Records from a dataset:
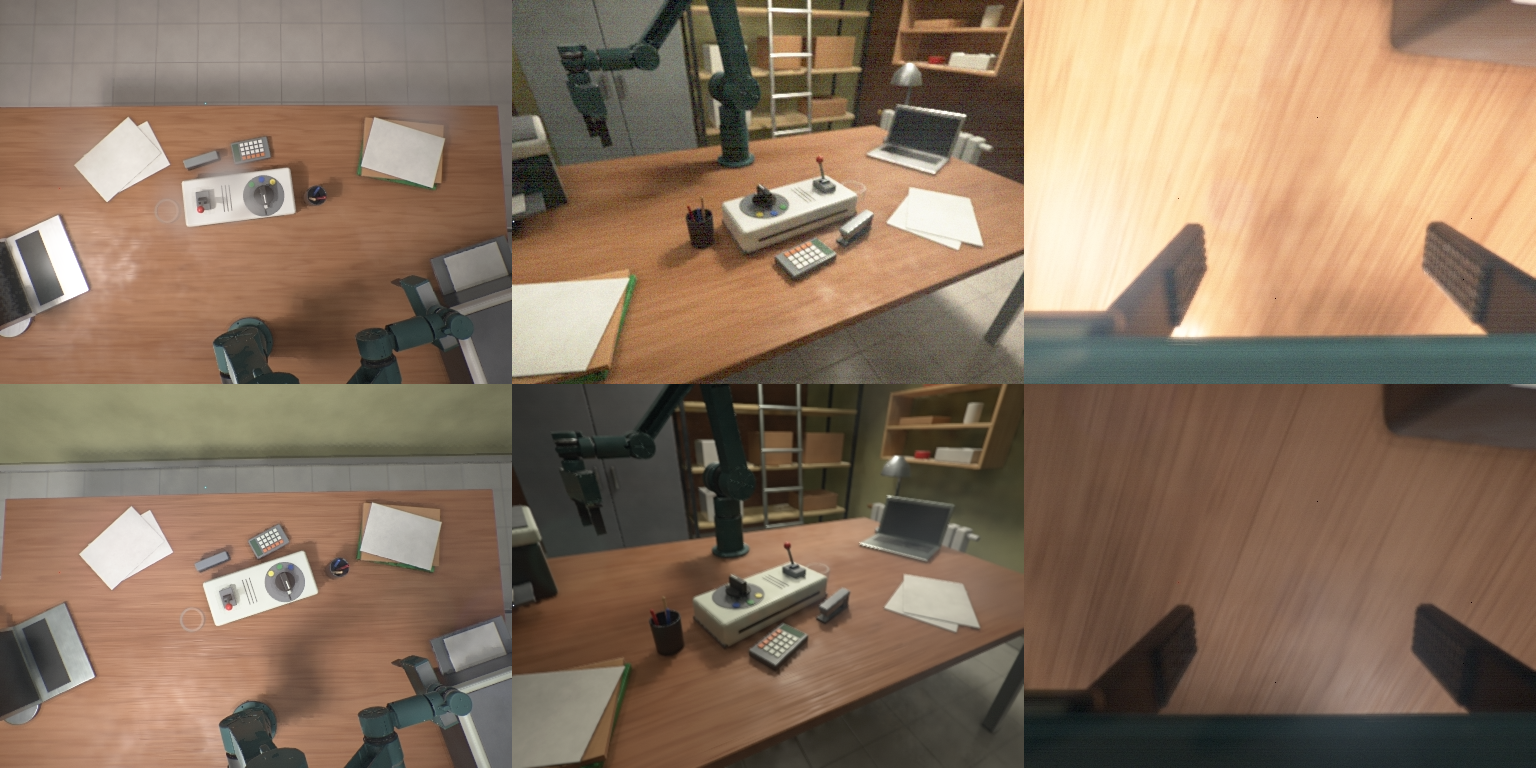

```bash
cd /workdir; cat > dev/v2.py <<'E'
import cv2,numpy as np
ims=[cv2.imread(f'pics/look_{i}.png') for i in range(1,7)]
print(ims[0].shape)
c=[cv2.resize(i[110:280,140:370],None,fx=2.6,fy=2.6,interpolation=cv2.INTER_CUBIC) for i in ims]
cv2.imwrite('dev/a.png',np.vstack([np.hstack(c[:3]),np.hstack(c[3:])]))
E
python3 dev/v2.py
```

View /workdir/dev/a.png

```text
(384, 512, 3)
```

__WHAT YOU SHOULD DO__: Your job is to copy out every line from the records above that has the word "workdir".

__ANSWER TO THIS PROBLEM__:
cd /workdir; cat > dev/v2.py <<'E'
View /workdir/dev/a.png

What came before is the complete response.